Have You Had Your Bottom Yet?

For me, I’d already experienced many different kinds of bottoms: physical ones (alcohol over-use results in health problems, accidents), emotional ones (blaming others result in anxiety, projection), financial ones (being broke, un-employable), and social ones (ostracized by family and friends). Those scenarios were part of my life … up until I had what can only be called a spiritual bottom.

For me, I had to lose my faith in God, lose my faith that I was worthy of being considered a child of God, to feel absolutely dis-connected from the rest of the human race, and most of my surroundings before I could admit I needed help. Serious help. And that’s the day I asked for help. I dragged my sorry ass to a meeting and joined a worldwide spiritual 12-Step Fellowship that we’re not supposed to “say in public” but everyone knows I’m talking about Angels Anonymous=AA.

Speaking with Bernie, part of my sad friend’s story was her grown son’s alcoholism. He’d gone and gotten drunk after hearing of the close cousin’s Covid death. Instead of offering help to the family, or comforting the tribe and other survivors, an alcoholic or an addict does what they know best how to do, what I used to do before I had my spiritual bottom … we check out.

Too Many During Covid Are Checking Out

First, the good news: I’ve run into a good many people who are okay with the pandemic, have grown accustomed to the restrictions, and have accepted the “new normal” which is basically a sign of a person’s well-balanced emotional state of Being. But then there are others, the bad news. The “depressed others” we hear about are those who have gone off the deep end, drinking, drugging, eating their way to the expanded definition of Covid-19.

Bernie and I continued to talk. Me, from the perspective of someone who could relate to her shaking her fist at God for sending so much hardship. She, from the receiving end of someone who needed to share her frustration, her extreme despair, with someone she knew and trusted.
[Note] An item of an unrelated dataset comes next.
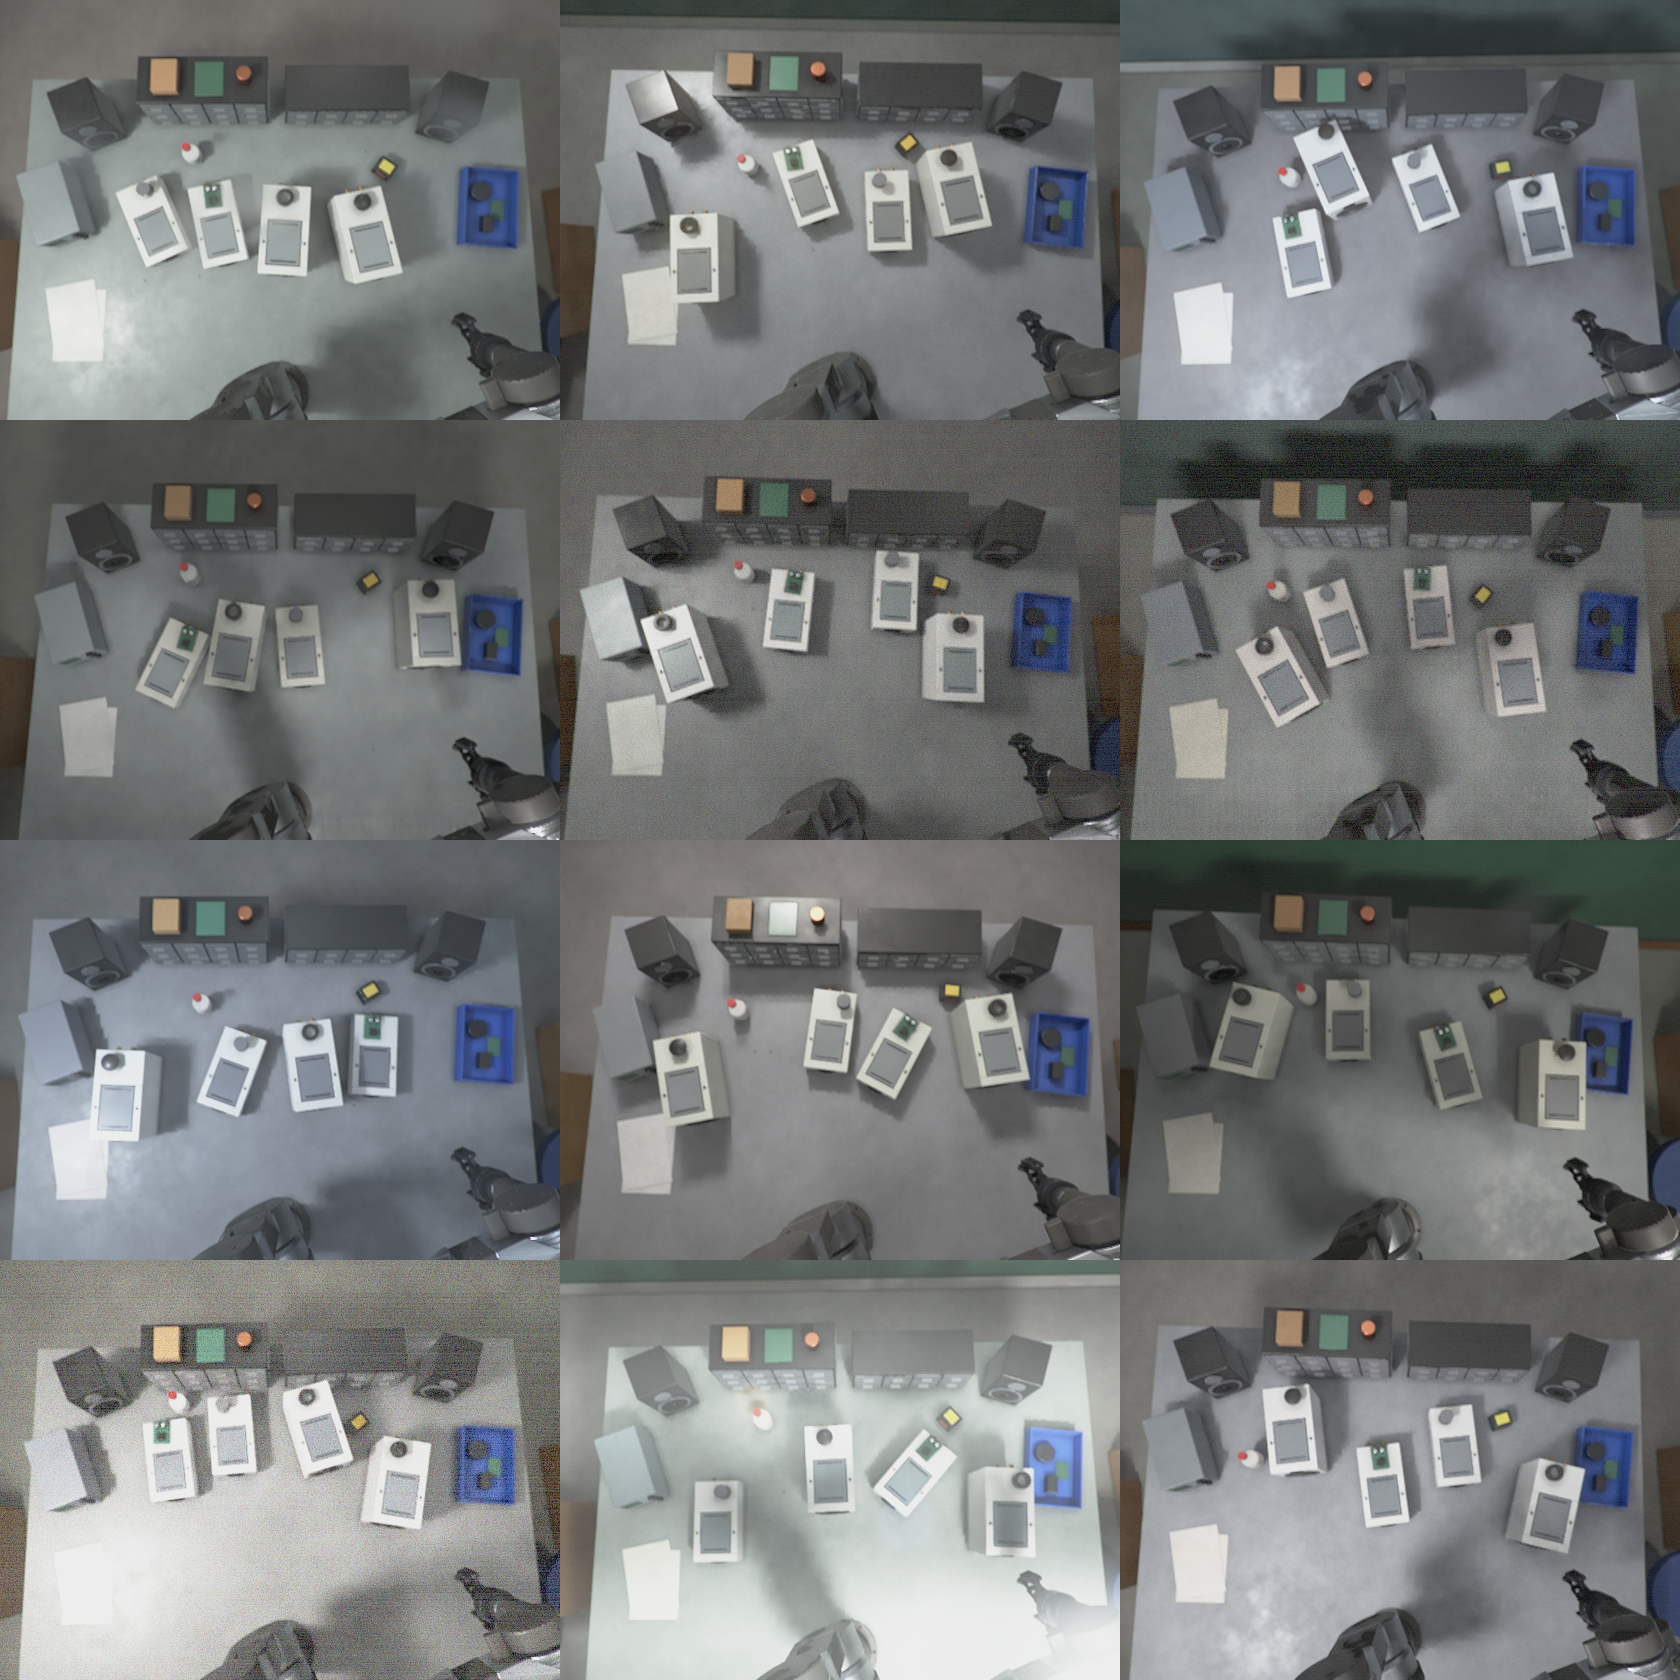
Someone who’d gone through hard times before, and had come to the conclusion that Great Spirit (as we adhering to the Native Way prefer to call “God”) is in charge, not us.

Great Spirit is also called “The Mystery.” There is no way of defining something that is indefinable. Ineffable. All That Is.
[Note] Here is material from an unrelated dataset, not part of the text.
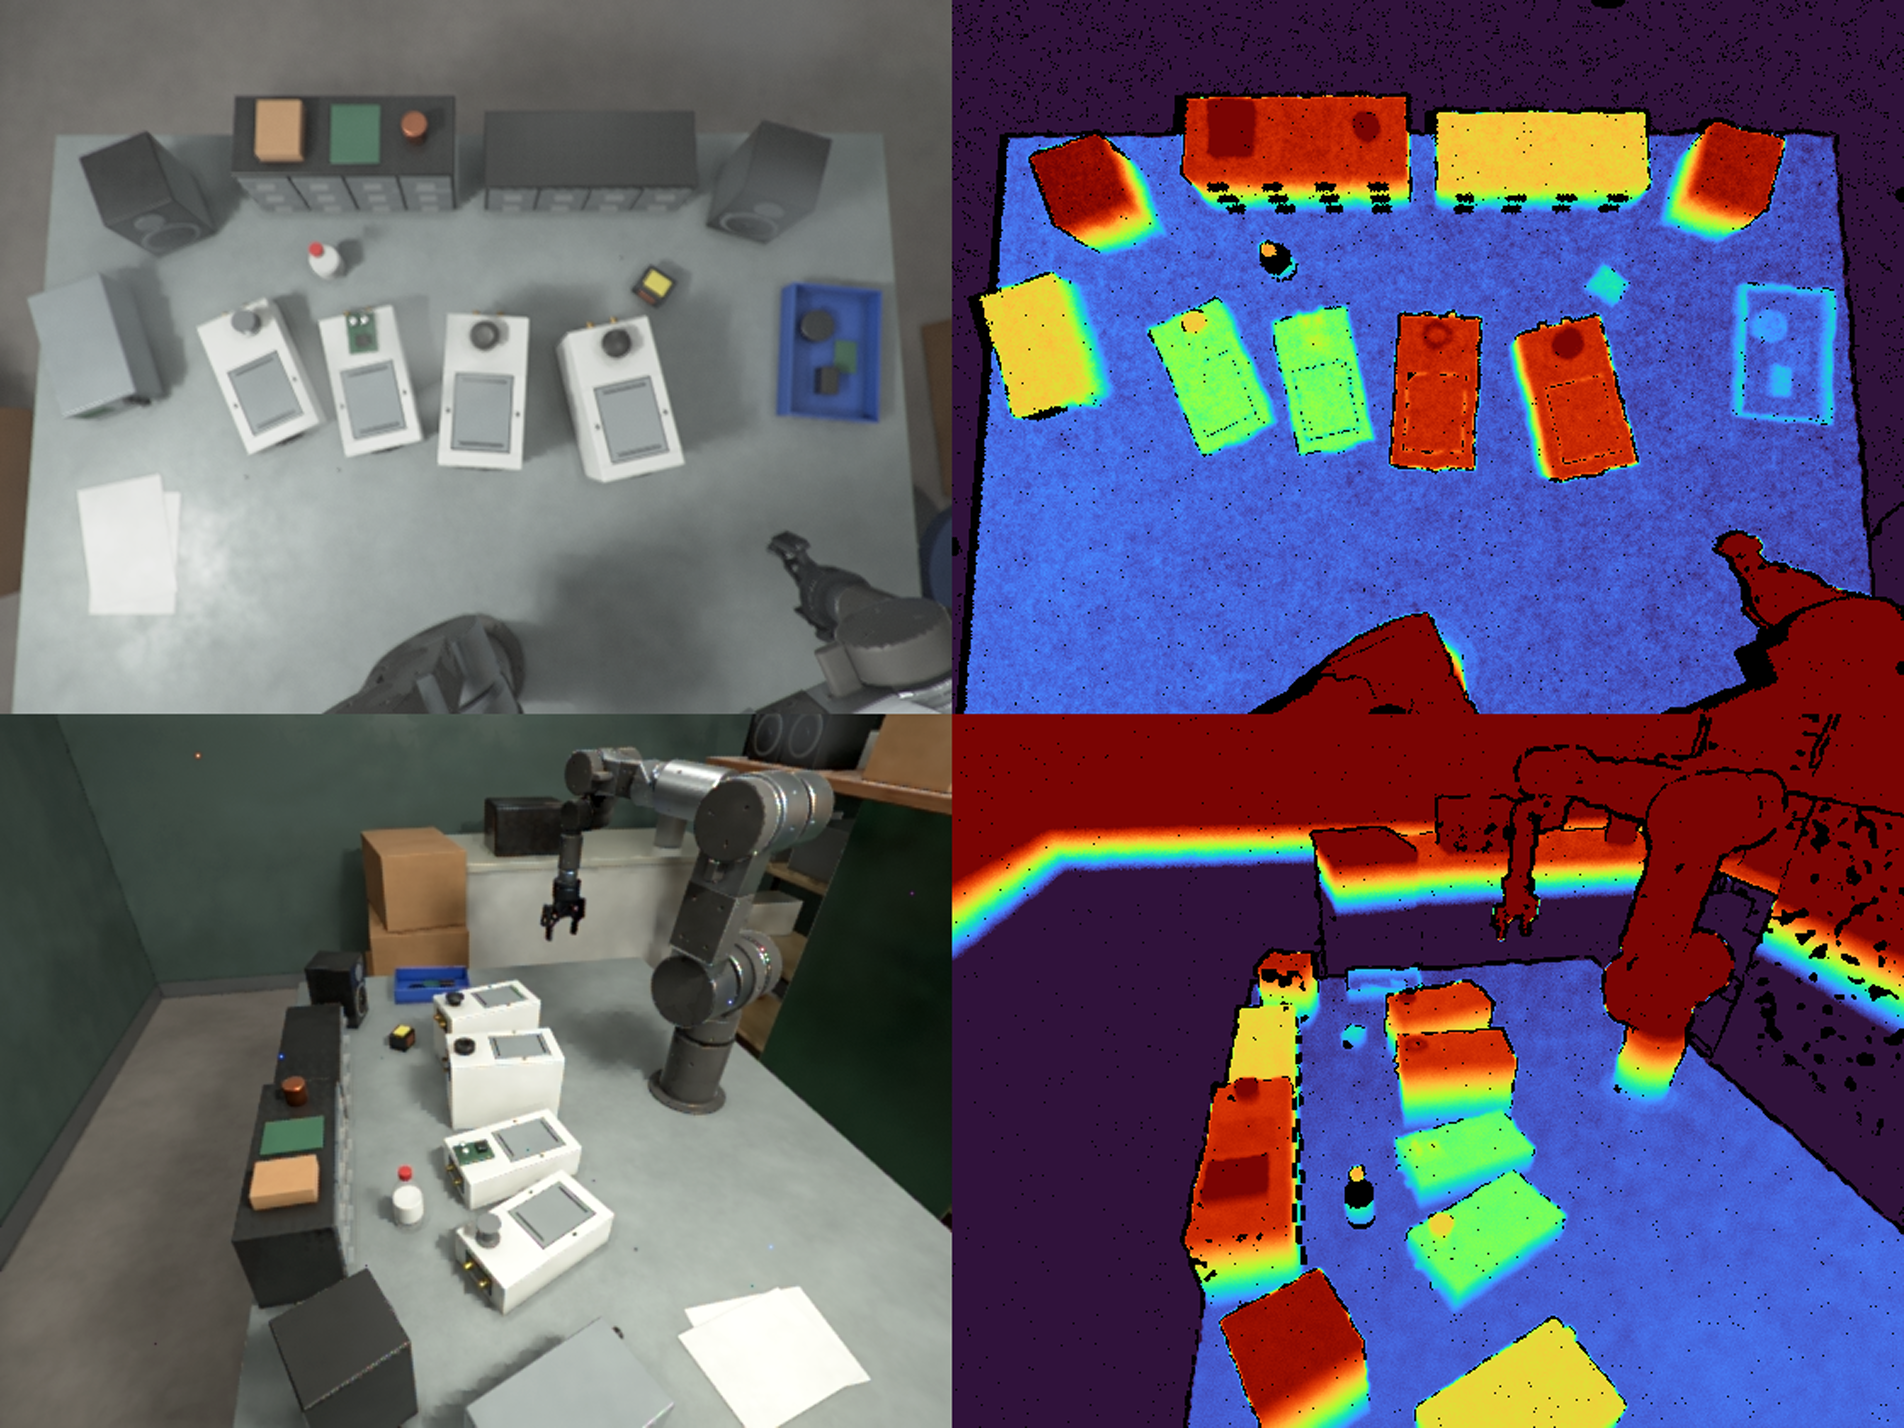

I reminded Bernie that she shouldn’t be harsh on herself for having cursed God that morning. Then I sweetly reminded her that she was wise to check her blame-game right away. After she told me this: “It was dawn. I was dragging the trash can to the road just as the snow was starting to fall and said to myself, ‘Don’t allow anger to ruin your day!’”

Then she went to wake up her four grandchildren so they could start Zoom school. This was her four kids, ages 8 to 18, that their mother left behind for Bernie to raise alone after her daughter tragically got killed in an automobile crash some years before the pandemic.

By the end of our conversation just now, Bernie and I were laughing, our tears dried. Together, we told each other how special we felt to have each other as a friend. How blessed that cell phones and computers are available at this time, in this era. Without the internet, a “good” thing, her kids could not continue schooling via Zoom, this new technology on the Res, a direct result of the coronavirus, the “bad” thing that was striking the entire world. (On the Acoma Res, there were very few computers or WiFi in people’s individual homes, which suddenly changed last March when the pandemic and strict lockdown began.)

Remember, and Choose

We reminded each other how each time something horrible happens, we have the opportunity to remember something wonderful that’s happening, somewhere. That’s our choice. To remember, and then to choose. For each so-called “bad” thing that happens, there is an equal and opposite “good” thing, also. It’s simply a matter of each of us remembering, and choosing to focus on that goodness, that Light, of wonder, of hope and beauty that surrounds us. If we but choose to “see” and “feel” it.

The sky above that gently lets its snowflakes fall upon the quiet earth, out there in Sky City, New Mexico. The regular heartbeat rhythm of the Atlantic’s drumming on our sandy shores, here in St. Augustine, Florida.

We get to choose our own happiness, or our own misery, each moment of our lives.